Lilongwe Police Station spokesperson Kingsley Dandaula, who accompanied senior Standard Bank officials, police detectives and other officers who carried out the initial damage assessment, said the computer room was extensively damaged.

Up in smoke: The Lilongwe Branch of Standard Bank Malawi
Up in smoke: The Lilongwe Branch of Standard Bank Malawi

And in a statement issued at midnight on Saturday, Standard Bank (Malawi) chief executive officer Andrew Mashanda said the bank—alongside authorities—are working to establish the inferno’s cause and will issue a public statement as and when all facts of the matter are determined.

Said Mashanda: “The bank wishes to inform its customers and other concerned stakeholders that the situation following the fire is now under control.

“Standard Bank has established that all members of staff are safe and accounted for.

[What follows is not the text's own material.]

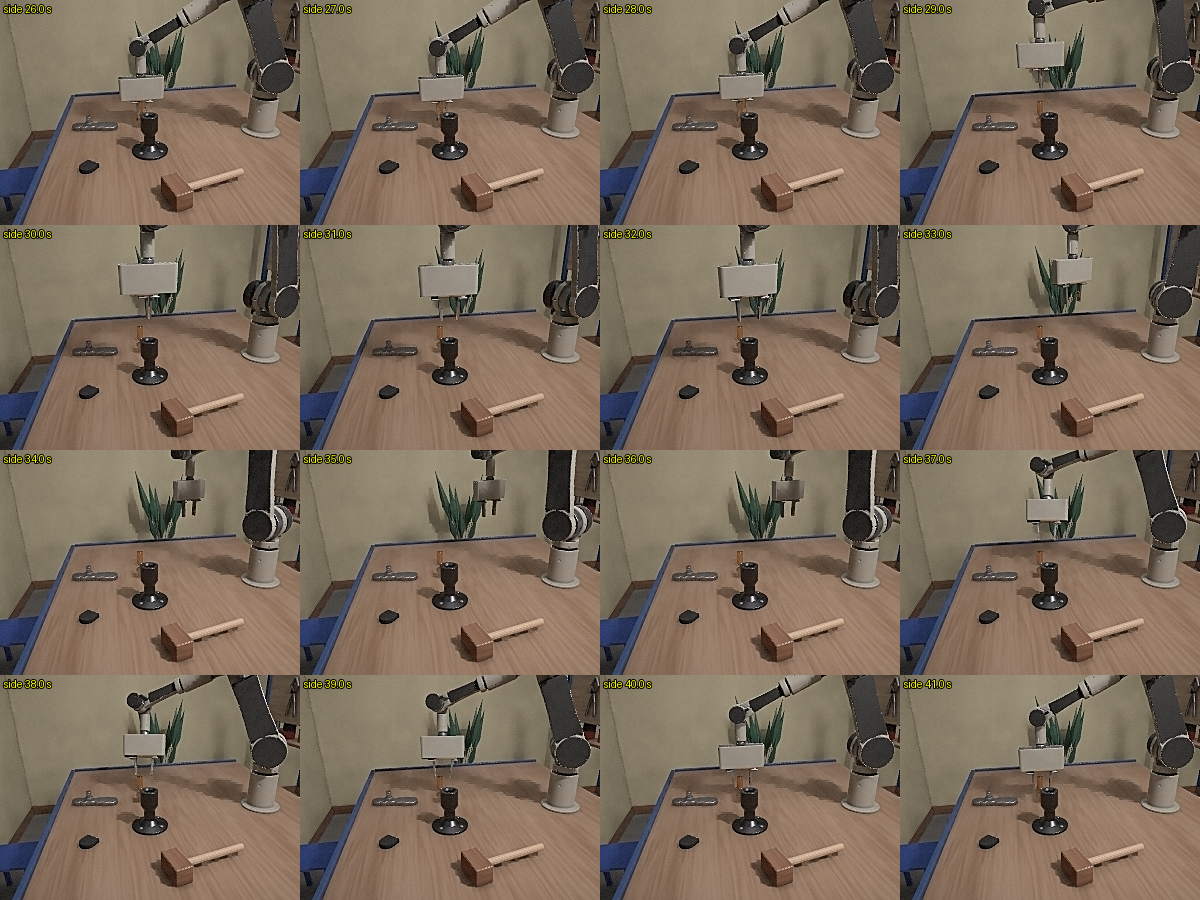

During the fire, there was no one present on the side of the building affected by the fire.”

Lilongwe City residents, many of them returning from or going to various leisurely week-end events, were shocked by the rare spectacle of the normally well-secured bank building engulfed by a fierce fire soon after 5pm, according to witnesses.

One witness, a security guard at a shop opposite the fire scene, said he and a few people had earlier commented casually about a trail of smoke they saw around the bank’s top floor windows for about 10 minutes.

As the fire spread across the entire floor, billowing smoke could be seen by people from a distance of several kilometres.

Two fire engines from the Lilongwe City Council (LCC) and another fire engine from the Malawi Defence Force’s Fire, Search and Rescue section of the Lilongwe Airbase, doused the blaze.

“When we saw that we could not easily access the fire base, at the back of the building, we used our vehicles’ projectile ladders to reach the top floor and we gained entry into the building by smashing several windows.

“I think we quelled the raging fire in about 25 minutes’ time, with another half an hour devoted to dousing pockets of the fire,” LCC Fire Department’s sub-officer Raphael Chiwanda explained.

There was a traffic jam on the main Kamuzu Procession Road and other feeder roads and avenues around the fire scene.

Most drivers were engrossed with the blaze and the dramatic fire-fighting efforts, as they caused gridlock by literally dragging their feet on their need to drive on.